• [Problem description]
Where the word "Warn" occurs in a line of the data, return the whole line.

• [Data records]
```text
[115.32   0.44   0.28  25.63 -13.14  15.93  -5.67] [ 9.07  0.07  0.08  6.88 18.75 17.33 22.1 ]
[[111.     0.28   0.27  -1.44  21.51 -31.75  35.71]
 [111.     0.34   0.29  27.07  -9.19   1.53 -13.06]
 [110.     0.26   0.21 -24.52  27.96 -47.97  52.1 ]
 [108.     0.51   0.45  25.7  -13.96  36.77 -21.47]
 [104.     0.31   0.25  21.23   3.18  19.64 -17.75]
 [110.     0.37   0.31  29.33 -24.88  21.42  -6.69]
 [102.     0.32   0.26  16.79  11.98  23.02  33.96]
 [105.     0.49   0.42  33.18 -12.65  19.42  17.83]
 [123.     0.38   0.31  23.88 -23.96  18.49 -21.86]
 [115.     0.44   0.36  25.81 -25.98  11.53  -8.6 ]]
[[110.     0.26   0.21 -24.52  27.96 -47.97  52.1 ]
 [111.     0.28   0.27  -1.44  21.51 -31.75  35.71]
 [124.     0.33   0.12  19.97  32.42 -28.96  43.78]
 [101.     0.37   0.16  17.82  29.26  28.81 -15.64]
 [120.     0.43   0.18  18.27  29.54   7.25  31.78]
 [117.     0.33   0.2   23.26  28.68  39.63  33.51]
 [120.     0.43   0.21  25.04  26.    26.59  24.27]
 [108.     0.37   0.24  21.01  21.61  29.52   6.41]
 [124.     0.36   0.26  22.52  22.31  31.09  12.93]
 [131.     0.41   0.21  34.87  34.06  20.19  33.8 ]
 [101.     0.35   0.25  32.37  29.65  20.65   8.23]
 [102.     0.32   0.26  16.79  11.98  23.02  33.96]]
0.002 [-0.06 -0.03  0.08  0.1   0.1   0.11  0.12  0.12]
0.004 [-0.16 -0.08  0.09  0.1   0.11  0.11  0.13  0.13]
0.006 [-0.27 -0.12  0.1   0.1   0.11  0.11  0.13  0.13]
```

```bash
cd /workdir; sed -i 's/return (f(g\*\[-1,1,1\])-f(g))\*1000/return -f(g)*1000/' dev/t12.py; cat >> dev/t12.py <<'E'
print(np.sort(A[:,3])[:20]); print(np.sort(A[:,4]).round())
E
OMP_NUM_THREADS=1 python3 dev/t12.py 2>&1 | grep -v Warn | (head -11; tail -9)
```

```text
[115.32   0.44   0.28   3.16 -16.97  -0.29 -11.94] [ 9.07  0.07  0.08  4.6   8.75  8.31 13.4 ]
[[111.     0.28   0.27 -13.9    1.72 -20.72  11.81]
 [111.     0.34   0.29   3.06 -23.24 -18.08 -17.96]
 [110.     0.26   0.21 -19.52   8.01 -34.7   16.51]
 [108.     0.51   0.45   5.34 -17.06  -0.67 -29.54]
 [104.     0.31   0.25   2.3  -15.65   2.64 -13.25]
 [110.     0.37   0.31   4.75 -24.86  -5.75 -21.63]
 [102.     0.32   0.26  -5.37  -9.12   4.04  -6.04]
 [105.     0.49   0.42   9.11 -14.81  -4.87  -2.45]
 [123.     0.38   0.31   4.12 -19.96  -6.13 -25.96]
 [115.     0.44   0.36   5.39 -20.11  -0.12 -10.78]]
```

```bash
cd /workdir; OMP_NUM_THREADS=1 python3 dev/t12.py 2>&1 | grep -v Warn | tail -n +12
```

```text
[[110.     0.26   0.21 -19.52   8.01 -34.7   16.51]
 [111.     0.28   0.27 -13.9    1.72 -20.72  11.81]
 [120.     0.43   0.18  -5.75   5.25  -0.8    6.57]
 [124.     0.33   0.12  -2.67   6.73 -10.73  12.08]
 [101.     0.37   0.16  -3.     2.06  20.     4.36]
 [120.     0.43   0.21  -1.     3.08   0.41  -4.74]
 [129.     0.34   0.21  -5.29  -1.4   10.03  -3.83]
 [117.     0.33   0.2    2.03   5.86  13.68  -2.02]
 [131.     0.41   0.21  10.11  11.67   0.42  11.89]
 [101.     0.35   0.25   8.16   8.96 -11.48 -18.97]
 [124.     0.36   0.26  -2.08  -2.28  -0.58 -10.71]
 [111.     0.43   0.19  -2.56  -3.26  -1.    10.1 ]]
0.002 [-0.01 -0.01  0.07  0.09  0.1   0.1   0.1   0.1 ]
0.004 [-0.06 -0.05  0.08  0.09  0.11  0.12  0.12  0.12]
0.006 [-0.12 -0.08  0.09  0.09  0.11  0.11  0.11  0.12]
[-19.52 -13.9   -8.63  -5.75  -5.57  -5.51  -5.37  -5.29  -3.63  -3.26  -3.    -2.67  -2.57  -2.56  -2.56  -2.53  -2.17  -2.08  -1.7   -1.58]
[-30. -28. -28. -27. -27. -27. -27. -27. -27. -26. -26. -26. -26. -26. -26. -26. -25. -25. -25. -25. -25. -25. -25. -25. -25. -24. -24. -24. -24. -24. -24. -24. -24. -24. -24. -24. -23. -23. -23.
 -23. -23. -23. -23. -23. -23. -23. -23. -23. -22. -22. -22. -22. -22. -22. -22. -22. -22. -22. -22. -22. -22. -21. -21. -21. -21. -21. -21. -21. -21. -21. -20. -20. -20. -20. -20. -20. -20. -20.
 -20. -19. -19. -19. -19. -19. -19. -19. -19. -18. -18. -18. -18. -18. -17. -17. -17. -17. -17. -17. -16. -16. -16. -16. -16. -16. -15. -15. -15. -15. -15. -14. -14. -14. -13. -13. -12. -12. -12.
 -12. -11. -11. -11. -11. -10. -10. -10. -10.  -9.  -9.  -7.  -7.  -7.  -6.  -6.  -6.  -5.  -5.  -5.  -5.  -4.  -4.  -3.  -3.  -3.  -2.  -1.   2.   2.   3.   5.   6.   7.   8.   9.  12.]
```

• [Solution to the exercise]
OMP_NUM_THREADS=1 python3 dev/t12.py 2>&1 | grep -v Warn | (head -11; tail -9)
cd /workdir; OMP_NUM_THREADS=1 python3 dev/t12.py 2>&1 | grep -v Warn | tail -n +12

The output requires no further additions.